AhmedML: High-Fidelity Computational Fluid Dynamics Dataset for Incompressible, Low-Speed Bluff Body Aerodynamics

TL;DR

This paper introduces a comprehensive open-source CFD dataset of 500 Ahmed car body variations, capturing complex flow physics with high fidelity, to facilitate machine learning research in fluid dynamics.

Contribution

It provides the first large-scale, high-fidelity CFD dataset of the Ahmed car body with detailed simulation data and setup for reproducibility and extension.

Findings

Contains detailed flow physics including flow separation and vortical structures.

Includes boundary, volume, geometry, and force data in open formats.
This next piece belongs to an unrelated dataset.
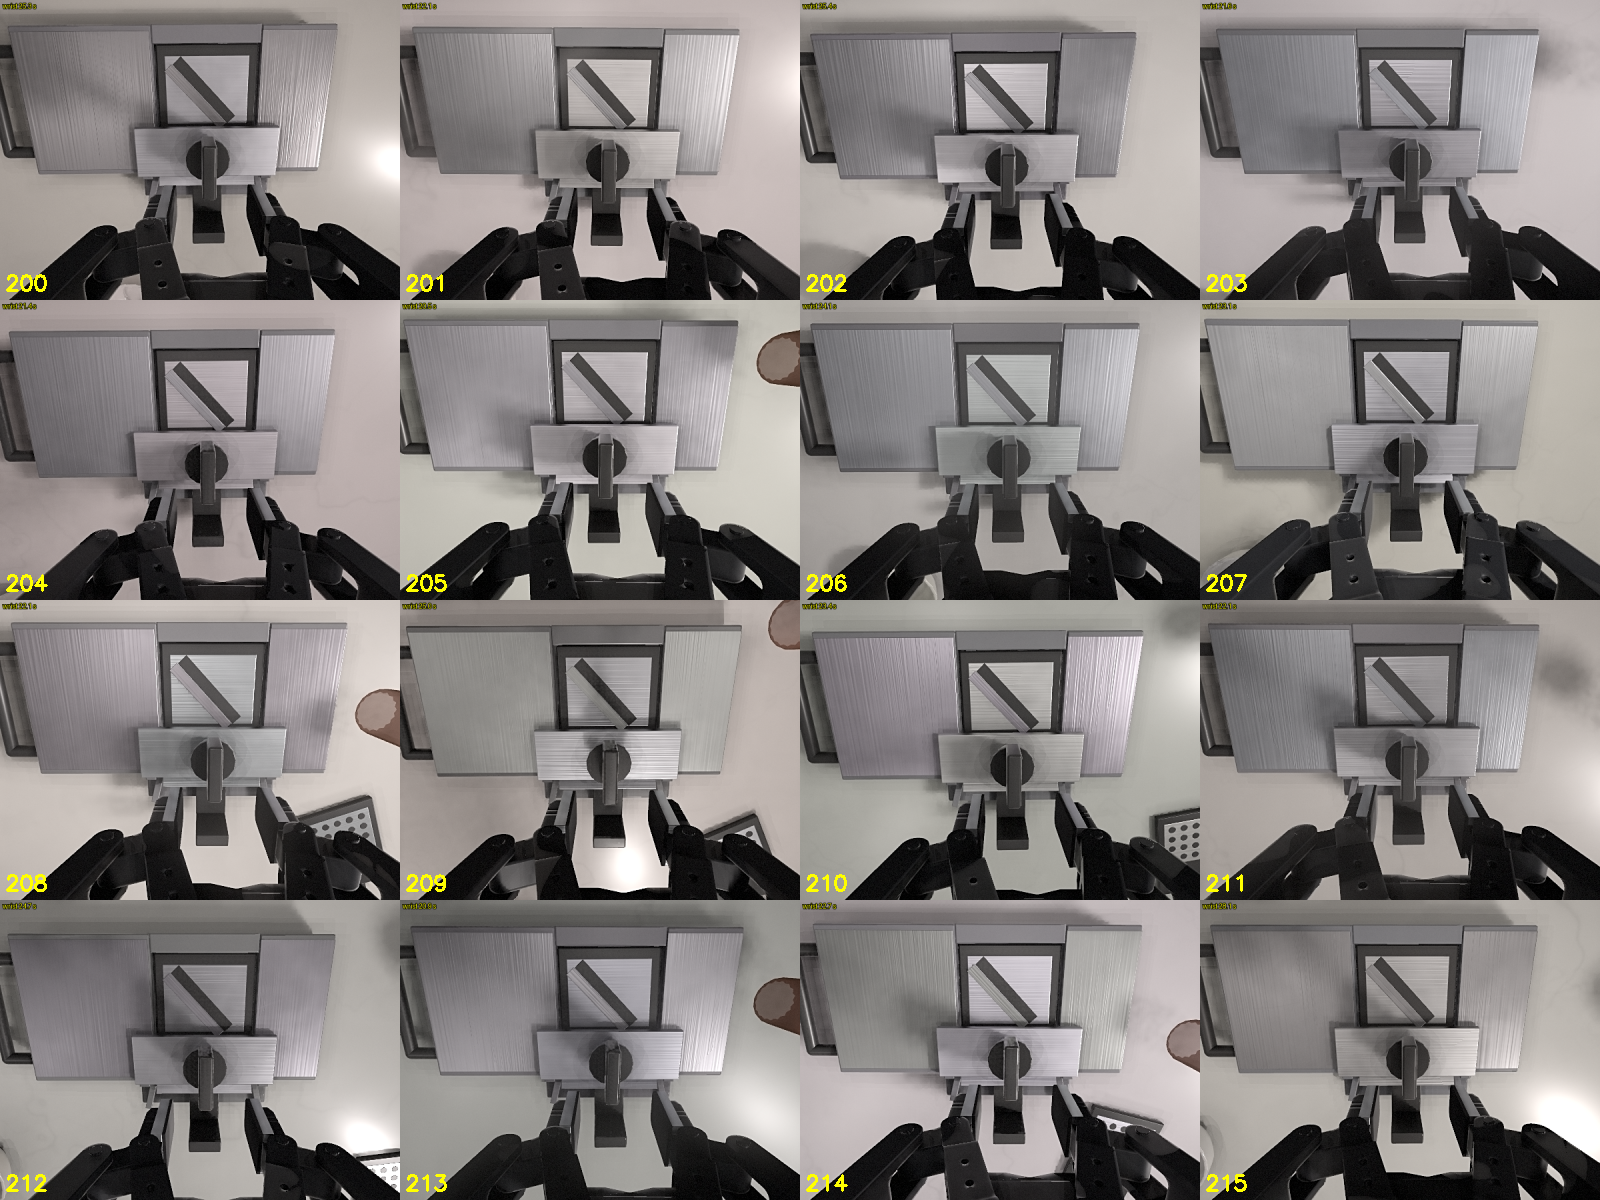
Provides open-source CFD case setup for reproducibility.

Abstract

The development of Machine Learning (ML) methods for Computational Fluid Dynamics (CFD) is currently limited by the lack of openly available training data. This paper presents a new open-source dataset comprising of high fidelity, scale-resolving CFD simulations of 500 geometric variations of the Ahmed Car Body - a simplified car-like shape that exhibits many of the flow topologies that are present on bluff bodies such as road vehicles. The dataset contains simulation results that exhibit a broad set of fundamental flow physics such as geometry and pressure-induced flow separation as well as 3D vortical structures. Each variation of the Ahmed car body were run using a high-fidelity, time-accurate, hybrid Reynolds-Averaged Navier-Stokes (RANS) - Large-Eddy Simulation (LES) turbulence modelling approach using the open-source CFD code OpenFOAM. The dataset contains boundary, volume, geometry, and time-averaged forces/moments in widely used open-source formats. In addition, the OpenFOAM case setup is provided so that others can reproduce or extend the dataset. This represents to the authors knowledge, the first open-source large-scale dataset using high-fidelity CFD methods for the widely used Ahmed car body that is available to freely download with a permissive license (CC-BY-SA).